No Inducement or Reliance. (a) The Buyer has not been induced by and has not relied upon any representations, warranties or statements, whether express or implied, made by the Company and its Subsidiaries (or their officers, directors, employees, agents or representatives) that are not expressly set forth in Article 3 hereof (including the Schedules to this Agreement), whether or not any such representations, warranties or statements were made in writing or orally. (b) Notwithstanding anything contained in this Agreement, the Buyer acknowledges and agrees that neither the Company nor its Subsidiaries (nor any of their respective Affiliates, officers, directors, employees, agents or representatives) have made, or is making, any representation or warranty whatsoever, express or implied (and the Buyer has not relied on any representation, warranty or other statement of the Company or any of its Affiliates, or any of its or their respective agents or representatives), beyond those expressly given in Article 3, including any implied warranty or representation as to condition, merchantability, suitability or fitness for a particular purpose or trade as to any of the assets of the Company and its Subsidiaries. Without limiting the generality of the foregoing, it is understood that any cost estimates, financial or other projections or other predictions that may be contained or referred to in the Schedules or elsewhere, as well as any information, documents or other materials (including any such materials contained in any “data room” or reviewed by the Buyer or any of its Affiliates, agents or representatives pursuant to the Confidentiality Agreement) or management presentations that have been or shall hereafter be provided to the Buyer or any of its Affiliates, agents or representatives are not and will not be deemed to be representations or warranties of the Company or any of its Affiliates, and no representation or warranty is made as to the accuracy or completeness of any of the foregoing except as may be expressly set forth in this Agreement.
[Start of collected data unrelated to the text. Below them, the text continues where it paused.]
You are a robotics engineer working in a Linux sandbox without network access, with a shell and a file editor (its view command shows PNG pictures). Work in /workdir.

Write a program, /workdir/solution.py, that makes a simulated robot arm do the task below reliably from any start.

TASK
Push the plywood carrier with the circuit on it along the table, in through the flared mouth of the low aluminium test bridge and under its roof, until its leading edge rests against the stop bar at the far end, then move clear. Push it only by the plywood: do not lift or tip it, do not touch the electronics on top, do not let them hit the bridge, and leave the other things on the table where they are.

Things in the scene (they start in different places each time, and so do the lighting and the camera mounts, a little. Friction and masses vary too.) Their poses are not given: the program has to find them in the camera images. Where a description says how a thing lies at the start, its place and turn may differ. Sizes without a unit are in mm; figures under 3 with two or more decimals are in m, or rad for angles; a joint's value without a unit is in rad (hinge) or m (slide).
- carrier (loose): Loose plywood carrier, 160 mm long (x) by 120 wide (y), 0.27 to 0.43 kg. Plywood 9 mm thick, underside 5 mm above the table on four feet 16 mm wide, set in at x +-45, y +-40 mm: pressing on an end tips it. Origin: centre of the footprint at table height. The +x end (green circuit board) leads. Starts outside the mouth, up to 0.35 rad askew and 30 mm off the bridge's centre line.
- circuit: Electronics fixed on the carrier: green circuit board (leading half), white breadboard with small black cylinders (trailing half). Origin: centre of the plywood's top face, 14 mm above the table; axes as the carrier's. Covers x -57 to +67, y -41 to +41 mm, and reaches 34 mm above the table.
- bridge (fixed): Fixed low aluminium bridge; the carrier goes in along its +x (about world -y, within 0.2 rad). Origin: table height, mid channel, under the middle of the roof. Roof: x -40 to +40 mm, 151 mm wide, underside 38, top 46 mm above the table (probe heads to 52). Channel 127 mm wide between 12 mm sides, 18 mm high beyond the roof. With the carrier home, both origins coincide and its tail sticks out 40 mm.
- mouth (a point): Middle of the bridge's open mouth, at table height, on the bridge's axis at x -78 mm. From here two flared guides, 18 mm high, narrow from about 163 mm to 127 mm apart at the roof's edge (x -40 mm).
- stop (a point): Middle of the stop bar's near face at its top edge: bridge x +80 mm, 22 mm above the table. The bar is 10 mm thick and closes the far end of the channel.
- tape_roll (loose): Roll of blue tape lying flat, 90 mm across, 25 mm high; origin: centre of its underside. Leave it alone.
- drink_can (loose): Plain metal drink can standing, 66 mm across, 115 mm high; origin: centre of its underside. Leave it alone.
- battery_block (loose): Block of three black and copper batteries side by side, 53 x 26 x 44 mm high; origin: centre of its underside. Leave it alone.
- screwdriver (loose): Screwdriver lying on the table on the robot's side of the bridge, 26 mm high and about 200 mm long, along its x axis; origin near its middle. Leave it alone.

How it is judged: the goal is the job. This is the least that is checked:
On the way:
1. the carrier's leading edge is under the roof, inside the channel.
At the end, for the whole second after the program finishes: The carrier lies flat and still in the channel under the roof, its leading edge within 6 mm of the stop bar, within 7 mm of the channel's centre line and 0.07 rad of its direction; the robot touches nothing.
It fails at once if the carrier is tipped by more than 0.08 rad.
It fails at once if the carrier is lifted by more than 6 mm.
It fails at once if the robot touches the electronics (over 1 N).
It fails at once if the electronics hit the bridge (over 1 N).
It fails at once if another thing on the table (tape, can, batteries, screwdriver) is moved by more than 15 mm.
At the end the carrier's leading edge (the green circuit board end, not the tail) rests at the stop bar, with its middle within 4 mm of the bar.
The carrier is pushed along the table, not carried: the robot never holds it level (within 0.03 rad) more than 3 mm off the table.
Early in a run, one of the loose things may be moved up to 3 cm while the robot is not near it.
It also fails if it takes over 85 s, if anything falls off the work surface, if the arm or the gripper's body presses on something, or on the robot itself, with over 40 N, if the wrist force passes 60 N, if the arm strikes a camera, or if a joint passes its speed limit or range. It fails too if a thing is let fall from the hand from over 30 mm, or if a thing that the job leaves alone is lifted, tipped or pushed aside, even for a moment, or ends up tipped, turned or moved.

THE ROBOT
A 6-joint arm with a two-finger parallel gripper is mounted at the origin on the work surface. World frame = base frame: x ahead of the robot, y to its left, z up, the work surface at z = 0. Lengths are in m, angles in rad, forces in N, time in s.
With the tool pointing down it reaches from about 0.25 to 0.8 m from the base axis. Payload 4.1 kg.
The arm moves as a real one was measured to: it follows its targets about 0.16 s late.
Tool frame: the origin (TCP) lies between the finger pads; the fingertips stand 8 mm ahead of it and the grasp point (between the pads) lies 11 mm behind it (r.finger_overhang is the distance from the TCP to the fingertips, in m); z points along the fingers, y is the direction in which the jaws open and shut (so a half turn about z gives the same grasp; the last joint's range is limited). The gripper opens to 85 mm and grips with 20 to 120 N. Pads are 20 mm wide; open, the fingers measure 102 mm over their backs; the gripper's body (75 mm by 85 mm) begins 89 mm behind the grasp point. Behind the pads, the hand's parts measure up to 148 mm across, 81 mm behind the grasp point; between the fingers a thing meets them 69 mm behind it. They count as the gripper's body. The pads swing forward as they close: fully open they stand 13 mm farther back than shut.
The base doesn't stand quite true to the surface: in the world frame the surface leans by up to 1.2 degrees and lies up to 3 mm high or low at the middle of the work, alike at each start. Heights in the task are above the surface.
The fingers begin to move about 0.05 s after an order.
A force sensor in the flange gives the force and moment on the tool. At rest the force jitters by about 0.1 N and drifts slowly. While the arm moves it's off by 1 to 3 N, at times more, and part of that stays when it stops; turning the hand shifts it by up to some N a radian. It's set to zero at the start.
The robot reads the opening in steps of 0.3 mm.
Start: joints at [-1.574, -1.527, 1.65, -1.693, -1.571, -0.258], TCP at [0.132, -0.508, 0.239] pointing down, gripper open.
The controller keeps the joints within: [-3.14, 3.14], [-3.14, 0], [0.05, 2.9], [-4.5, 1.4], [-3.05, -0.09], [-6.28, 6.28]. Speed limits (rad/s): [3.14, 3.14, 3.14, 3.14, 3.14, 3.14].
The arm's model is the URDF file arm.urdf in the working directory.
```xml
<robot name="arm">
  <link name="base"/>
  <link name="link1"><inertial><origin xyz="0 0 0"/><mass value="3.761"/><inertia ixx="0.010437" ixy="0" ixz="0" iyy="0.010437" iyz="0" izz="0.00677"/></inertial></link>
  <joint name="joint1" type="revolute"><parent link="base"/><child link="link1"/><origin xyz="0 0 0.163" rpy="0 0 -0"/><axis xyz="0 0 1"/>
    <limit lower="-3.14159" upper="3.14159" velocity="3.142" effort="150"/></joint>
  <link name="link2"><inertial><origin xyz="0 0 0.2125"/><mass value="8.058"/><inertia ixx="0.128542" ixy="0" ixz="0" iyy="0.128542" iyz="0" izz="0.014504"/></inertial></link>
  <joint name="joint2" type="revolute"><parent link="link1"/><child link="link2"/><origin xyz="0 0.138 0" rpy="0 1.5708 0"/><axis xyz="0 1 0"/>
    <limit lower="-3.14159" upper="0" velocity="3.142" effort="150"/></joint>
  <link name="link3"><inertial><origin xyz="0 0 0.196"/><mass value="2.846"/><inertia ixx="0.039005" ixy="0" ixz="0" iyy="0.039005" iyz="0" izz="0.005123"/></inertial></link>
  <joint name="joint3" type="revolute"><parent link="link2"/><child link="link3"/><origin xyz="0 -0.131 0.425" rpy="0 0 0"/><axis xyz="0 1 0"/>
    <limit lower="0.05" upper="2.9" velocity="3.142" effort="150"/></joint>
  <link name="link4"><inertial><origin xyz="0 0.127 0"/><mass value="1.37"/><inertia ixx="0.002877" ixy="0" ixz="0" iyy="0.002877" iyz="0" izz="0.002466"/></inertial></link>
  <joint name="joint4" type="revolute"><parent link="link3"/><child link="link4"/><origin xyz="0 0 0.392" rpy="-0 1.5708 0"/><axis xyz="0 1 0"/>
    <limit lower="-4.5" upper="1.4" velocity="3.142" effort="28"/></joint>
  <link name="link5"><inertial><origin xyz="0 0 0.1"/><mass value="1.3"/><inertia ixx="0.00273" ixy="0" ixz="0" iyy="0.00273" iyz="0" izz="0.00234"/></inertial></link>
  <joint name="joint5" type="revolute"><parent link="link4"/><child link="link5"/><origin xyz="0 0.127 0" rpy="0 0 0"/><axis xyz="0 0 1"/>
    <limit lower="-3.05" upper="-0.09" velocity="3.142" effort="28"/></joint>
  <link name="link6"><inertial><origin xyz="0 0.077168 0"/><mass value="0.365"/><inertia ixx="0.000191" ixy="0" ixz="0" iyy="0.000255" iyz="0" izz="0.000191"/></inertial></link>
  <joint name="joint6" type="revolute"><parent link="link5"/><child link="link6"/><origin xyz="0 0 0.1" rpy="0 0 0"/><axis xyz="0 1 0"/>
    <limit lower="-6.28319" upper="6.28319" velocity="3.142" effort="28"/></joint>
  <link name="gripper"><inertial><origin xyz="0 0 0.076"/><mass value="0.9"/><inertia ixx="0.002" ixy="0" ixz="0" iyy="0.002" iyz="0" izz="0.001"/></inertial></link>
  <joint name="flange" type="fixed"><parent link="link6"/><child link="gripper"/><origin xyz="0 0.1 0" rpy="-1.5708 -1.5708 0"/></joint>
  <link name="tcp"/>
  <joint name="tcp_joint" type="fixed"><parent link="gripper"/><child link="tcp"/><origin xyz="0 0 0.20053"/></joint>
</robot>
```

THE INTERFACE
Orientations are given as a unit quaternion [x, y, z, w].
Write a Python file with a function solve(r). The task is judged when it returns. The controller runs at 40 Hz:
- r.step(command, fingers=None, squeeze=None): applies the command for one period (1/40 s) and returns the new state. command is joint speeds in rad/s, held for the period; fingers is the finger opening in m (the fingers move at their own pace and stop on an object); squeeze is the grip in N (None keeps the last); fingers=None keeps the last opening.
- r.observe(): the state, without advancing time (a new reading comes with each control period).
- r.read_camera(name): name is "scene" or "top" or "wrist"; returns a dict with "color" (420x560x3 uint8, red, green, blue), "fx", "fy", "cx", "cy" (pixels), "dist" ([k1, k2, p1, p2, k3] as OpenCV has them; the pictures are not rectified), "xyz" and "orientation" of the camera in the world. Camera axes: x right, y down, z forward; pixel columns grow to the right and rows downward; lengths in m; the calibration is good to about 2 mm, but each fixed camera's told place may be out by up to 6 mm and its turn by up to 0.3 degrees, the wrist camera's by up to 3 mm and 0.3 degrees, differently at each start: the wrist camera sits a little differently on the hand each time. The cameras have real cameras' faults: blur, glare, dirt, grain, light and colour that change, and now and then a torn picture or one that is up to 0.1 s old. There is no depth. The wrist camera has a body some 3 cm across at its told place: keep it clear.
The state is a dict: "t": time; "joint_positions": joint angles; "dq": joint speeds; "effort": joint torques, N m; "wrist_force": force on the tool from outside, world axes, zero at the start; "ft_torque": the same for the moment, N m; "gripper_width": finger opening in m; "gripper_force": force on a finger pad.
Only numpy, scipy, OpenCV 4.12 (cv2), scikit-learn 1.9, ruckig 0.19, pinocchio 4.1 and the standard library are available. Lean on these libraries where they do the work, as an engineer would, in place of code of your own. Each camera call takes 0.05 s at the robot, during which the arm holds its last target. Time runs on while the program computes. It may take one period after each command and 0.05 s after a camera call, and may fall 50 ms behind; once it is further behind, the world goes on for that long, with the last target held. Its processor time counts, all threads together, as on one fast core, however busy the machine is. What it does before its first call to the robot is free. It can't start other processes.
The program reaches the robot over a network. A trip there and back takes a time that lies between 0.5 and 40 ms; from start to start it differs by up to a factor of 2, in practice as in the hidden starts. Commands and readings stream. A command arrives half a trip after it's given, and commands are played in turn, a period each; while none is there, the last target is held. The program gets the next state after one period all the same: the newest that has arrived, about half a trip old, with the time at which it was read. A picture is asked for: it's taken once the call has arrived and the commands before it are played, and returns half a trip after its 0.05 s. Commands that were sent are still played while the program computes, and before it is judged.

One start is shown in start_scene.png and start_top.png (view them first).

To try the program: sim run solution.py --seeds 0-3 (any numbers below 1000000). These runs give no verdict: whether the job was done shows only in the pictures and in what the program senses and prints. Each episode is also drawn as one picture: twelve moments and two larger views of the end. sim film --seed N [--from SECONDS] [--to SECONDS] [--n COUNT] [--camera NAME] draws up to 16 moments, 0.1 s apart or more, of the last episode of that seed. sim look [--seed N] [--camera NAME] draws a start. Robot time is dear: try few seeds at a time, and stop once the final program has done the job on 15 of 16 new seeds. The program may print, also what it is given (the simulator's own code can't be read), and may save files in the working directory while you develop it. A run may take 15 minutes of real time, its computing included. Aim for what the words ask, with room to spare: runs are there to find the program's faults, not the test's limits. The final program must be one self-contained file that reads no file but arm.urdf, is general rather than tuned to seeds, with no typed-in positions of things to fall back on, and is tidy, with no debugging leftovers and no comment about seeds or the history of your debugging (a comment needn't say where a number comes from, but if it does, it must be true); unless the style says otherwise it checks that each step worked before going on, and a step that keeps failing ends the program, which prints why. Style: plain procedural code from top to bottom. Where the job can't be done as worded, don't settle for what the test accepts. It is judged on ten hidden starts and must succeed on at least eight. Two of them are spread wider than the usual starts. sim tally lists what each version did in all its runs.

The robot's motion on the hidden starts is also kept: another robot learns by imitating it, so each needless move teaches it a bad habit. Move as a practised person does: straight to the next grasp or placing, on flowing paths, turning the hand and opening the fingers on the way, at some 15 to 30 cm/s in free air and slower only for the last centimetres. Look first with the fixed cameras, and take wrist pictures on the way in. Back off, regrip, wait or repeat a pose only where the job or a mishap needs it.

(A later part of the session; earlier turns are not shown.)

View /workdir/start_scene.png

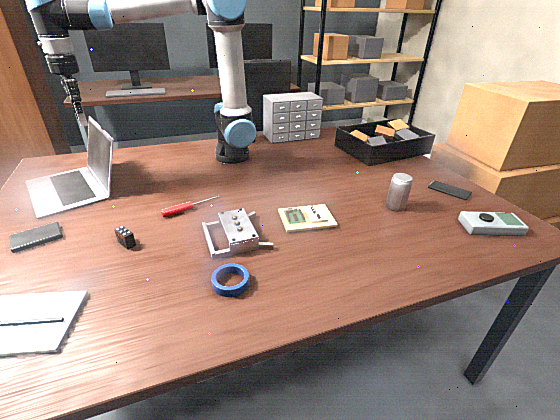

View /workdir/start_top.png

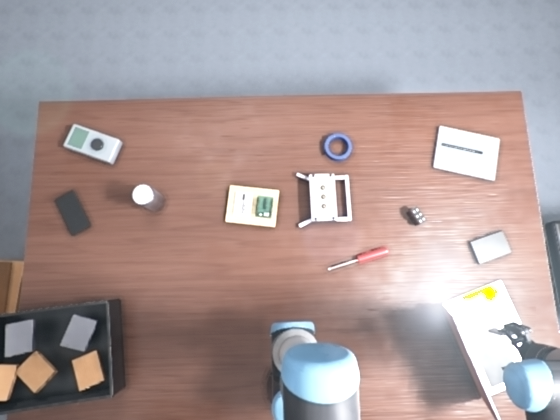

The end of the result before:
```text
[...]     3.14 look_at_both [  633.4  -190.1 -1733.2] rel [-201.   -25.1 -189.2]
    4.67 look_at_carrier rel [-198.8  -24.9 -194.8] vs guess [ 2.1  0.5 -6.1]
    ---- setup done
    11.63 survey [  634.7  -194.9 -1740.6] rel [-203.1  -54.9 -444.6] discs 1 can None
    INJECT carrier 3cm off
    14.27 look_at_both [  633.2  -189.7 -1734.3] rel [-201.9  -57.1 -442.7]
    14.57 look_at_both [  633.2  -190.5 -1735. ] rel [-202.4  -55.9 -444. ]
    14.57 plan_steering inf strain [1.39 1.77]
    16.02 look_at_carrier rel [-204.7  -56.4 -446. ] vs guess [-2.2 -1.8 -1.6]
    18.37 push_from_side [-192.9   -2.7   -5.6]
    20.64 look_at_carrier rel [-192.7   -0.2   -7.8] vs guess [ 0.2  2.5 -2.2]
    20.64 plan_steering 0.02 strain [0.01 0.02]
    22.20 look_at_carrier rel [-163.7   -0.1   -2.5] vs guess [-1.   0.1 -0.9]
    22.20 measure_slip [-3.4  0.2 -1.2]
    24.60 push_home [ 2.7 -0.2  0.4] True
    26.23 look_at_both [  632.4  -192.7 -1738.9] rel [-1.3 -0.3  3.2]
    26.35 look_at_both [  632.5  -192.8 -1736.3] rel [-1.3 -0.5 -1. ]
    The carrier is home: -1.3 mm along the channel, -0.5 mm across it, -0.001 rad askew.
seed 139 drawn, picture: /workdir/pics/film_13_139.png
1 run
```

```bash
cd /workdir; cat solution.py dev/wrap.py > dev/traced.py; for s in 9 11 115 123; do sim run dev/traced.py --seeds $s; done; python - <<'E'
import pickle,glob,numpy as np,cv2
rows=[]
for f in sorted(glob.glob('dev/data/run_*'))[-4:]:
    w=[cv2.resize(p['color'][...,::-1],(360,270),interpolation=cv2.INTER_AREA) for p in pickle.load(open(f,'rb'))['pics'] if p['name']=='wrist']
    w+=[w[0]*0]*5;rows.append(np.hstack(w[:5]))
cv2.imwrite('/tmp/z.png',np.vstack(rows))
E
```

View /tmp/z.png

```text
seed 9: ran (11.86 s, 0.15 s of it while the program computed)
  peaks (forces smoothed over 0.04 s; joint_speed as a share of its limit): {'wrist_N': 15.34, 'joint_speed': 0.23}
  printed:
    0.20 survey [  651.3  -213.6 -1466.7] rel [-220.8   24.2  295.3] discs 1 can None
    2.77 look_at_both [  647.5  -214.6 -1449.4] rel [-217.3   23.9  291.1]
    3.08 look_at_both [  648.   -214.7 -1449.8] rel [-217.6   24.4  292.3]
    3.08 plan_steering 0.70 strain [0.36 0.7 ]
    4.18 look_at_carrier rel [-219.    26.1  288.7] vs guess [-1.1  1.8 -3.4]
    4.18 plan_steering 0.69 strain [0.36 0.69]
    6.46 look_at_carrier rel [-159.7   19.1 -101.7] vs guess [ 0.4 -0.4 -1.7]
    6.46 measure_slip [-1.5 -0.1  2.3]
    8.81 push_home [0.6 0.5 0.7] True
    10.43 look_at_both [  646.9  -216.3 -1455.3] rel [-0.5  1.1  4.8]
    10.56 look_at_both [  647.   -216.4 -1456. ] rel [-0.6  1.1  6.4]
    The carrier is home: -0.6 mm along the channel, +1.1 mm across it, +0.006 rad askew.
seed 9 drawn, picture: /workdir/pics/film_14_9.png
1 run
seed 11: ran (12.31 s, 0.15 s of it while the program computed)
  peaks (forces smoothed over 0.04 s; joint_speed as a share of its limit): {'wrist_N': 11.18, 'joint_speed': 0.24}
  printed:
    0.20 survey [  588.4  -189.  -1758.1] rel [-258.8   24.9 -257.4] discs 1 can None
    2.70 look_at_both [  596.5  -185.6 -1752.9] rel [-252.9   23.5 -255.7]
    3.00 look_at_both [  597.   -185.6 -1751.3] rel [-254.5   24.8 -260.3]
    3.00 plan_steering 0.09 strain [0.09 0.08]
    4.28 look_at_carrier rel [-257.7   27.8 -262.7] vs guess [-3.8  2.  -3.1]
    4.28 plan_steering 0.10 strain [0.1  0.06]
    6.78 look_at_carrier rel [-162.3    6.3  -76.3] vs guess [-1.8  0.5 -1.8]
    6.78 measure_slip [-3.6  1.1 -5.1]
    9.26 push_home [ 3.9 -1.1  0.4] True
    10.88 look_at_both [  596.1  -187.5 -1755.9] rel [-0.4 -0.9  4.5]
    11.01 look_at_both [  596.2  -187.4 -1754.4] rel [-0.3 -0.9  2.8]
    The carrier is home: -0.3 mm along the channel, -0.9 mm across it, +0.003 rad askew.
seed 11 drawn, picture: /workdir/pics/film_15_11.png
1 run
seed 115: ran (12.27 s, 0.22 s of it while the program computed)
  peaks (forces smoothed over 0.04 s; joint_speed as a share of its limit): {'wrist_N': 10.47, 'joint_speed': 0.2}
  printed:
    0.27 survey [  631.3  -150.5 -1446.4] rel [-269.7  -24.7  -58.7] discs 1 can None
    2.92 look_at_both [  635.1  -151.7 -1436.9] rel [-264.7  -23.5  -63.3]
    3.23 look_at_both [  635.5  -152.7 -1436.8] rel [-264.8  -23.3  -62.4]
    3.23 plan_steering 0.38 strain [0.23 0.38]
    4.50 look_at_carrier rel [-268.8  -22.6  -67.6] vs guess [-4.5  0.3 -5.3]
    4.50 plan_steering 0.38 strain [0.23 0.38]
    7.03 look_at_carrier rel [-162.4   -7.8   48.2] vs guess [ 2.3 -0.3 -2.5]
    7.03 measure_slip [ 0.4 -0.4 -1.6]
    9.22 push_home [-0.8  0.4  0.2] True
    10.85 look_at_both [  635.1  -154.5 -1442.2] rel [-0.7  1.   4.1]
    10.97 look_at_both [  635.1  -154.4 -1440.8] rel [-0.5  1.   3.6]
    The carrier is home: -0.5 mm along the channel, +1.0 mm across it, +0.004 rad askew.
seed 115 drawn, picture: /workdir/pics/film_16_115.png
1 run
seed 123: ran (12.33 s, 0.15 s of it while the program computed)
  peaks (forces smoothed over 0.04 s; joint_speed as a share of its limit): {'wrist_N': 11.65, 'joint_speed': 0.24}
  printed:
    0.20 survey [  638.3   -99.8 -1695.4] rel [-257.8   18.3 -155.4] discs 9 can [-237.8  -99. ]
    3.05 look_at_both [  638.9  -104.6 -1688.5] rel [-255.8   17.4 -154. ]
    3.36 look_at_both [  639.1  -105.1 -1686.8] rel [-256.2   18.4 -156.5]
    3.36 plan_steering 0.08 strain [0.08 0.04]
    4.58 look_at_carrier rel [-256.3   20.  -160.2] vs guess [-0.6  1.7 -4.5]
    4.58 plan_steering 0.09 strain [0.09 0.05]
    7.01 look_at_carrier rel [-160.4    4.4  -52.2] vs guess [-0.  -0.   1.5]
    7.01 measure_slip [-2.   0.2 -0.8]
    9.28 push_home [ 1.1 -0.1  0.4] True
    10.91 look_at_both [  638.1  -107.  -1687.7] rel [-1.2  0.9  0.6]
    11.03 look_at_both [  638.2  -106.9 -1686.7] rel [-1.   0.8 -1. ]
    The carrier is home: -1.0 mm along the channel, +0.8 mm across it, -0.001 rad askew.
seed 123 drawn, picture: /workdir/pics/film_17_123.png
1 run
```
Except as otherwise expressly set forth in this Agreement, the Buyer understands and agrees that any assets, properties and business of the Company and its Subsidiaries are furnished “as is,” “where is” and, subject only to the representations and warranties contained in Article 3, with all faults and without any other representation or warranty of any nature whatsoever.

Appears in 1 contract

Samples: Subscription Agreement (WireCo WorldGroup Inc.)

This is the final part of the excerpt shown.